The Nick Scali Limited (ASX: NCK) share price is in focus after the furniture retailer revealed a strong result in its FY23 first half report.
Nick Scali sells furniture through its Nick Scali stores and Plush stores.
Nick Scali’s HY23 result
Here are some of the highlights from the impressive report:
- Revenue rose 57.4% to $283.9 million
- EBIT (EBIT explained) climbed by 65.5% to $91.2 million
- EBIT margin improved 150 basis points (1.50%) to 32.1%
- Earnings per share (EPS) rose 70% to $0.748
- Net profit after tax (NPAT) jumped 70.2% to $60.6 million
- Dividend per share rose 14.3% to $0.40
Nick Scali that the large outstanding order bank at 30 June 2022 helped push revenue higher in this result, as well as the contribution of six months of revenue from Plush-Think Sofas.
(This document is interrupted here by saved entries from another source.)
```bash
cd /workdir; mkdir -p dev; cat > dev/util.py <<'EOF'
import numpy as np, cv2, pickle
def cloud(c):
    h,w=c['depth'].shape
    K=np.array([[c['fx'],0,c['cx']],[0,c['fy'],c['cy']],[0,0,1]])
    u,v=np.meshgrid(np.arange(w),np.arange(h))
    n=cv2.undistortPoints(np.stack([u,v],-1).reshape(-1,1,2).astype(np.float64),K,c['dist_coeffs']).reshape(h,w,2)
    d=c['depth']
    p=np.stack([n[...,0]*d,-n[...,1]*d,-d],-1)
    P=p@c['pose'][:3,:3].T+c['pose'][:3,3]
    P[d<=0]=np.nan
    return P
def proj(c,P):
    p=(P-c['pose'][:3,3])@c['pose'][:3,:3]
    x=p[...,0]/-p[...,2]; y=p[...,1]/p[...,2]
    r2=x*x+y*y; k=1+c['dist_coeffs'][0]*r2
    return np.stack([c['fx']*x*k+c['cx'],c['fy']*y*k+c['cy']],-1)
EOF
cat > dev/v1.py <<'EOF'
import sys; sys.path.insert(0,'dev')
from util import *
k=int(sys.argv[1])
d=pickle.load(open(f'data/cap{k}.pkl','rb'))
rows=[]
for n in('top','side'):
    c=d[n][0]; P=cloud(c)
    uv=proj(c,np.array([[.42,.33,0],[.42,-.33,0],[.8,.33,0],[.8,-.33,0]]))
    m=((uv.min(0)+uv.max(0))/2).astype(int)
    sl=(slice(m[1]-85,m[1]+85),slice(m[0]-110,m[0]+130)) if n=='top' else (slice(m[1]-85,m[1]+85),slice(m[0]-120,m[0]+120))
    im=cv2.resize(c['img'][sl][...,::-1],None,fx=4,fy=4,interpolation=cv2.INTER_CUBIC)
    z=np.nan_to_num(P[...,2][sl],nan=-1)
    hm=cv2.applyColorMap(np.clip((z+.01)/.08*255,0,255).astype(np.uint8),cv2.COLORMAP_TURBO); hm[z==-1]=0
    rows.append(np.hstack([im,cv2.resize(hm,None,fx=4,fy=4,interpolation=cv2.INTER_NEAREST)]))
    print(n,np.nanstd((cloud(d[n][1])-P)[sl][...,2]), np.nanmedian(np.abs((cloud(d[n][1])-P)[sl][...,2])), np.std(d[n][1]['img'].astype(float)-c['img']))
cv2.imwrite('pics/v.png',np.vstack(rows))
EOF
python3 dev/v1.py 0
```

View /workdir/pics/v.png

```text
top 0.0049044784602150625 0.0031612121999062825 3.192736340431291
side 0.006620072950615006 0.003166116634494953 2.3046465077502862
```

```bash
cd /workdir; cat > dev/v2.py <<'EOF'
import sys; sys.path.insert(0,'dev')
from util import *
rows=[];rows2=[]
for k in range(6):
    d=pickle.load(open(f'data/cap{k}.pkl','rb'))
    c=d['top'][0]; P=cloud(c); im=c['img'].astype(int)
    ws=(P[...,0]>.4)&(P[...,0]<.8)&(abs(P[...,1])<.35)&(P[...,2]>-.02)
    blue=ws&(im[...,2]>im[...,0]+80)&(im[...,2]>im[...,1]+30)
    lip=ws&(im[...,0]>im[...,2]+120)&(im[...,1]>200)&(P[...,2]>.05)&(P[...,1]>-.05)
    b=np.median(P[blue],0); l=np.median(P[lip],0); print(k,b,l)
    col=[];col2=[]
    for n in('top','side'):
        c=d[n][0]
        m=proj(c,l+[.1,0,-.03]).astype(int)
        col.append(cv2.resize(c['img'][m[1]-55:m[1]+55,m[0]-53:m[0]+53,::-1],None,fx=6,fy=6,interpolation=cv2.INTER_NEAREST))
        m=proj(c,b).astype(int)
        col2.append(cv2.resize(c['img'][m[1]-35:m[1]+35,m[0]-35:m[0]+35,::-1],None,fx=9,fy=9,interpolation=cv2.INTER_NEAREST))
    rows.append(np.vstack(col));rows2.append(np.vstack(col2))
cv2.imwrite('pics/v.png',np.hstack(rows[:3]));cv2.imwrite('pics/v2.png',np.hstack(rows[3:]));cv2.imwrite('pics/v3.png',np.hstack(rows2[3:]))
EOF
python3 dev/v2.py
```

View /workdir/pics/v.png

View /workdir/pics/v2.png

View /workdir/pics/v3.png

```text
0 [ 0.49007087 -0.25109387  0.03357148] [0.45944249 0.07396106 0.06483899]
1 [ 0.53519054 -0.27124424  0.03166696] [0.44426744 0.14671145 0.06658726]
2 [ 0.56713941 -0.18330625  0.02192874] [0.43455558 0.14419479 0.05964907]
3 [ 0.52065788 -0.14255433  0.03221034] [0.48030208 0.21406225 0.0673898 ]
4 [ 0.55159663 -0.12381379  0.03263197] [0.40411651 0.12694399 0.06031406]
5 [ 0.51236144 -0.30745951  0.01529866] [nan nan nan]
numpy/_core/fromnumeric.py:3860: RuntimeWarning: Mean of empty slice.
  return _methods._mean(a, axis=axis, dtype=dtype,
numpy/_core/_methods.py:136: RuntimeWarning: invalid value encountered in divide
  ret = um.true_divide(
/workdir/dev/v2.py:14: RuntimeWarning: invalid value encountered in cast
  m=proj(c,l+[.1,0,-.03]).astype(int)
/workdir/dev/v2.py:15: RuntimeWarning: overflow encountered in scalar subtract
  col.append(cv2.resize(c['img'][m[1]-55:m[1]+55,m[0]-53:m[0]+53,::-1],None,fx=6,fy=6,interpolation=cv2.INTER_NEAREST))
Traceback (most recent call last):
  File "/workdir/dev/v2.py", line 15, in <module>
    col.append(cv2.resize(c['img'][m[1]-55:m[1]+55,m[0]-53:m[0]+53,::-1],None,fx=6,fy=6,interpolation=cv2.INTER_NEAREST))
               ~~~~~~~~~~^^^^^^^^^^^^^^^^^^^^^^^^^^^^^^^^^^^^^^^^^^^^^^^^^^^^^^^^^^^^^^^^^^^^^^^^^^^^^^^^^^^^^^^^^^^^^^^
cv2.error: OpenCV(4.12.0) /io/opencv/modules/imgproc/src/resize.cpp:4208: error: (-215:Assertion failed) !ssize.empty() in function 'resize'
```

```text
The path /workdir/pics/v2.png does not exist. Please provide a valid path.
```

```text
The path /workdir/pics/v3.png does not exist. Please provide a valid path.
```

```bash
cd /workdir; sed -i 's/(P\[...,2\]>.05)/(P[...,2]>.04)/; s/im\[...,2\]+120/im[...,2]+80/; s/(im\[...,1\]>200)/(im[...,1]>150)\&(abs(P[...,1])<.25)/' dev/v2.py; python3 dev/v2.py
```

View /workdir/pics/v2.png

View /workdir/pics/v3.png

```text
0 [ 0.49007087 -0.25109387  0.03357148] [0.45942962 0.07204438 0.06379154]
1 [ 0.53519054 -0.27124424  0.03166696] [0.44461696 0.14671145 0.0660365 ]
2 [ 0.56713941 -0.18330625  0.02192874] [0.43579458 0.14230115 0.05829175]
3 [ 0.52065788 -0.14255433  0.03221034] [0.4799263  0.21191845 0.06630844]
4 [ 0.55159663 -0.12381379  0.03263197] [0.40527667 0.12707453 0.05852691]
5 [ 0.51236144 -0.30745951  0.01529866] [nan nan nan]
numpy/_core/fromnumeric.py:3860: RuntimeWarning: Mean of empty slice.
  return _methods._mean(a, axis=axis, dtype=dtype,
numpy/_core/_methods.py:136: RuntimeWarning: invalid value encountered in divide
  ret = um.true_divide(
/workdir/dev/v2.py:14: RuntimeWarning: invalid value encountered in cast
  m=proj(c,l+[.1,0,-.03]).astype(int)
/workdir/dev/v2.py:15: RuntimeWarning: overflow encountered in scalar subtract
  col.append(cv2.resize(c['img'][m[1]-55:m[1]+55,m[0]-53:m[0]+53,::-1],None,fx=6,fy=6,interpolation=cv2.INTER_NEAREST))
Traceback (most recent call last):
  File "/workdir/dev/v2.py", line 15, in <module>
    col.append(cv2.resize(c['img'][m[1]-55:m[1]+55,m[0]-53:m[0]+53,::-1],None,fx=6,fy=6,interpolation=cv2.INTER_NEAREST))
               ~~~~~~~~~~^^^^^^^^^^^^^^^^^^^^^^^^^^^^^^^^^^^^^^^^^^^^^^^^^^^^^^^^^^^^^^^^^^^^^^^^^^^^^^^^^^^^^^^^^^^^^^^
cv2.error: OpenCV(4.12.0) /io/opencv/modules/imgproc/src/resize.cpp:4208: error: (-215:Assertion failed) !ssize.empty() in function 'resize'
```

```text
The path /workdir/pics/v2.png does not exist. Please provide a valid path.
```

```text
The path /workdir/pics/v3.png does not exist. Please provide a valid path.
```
Gross written sales orders for the period were $210.3 million, representing growth on the prior corresponding period. However, Nick Scali brand written sales orders declined 3%, cycling off strong demand in the FY22 first half after lockdowns lifted.
The group gross profit margin of 62% improved 2.5% compared to the second half of FY22 of 59.5% thanks to the improving margin at Plush as acquisitions “continued to be realised” through group product sourcing. The Nick Scali-branded division’s gross margin of 62.5% was consistent with FY22.
It’s also achieving cost synergies as well, which is why the cost of doing business (CODB) ratio decreased from 35.2% to 32.3%.
HY23 Nick Scali brand online sales orders were $12 million, down from $16.6 million last year, though FY22 benefited from temporary store closures. January 2023 Nick Scali brand online written sales orders were 13% higher than January 2022.
The contribution to profit from Nick Scali online was $14.1 million of revenue and a 57.5% margin on revenue.
Outlook
In the second half of FY23, the business plans to refurbish over 40 Plush stores to appeal to customers.
Second half earnings will benefit from the one new Nick Scali store and one new Plush store being opened in the first half in Queensland.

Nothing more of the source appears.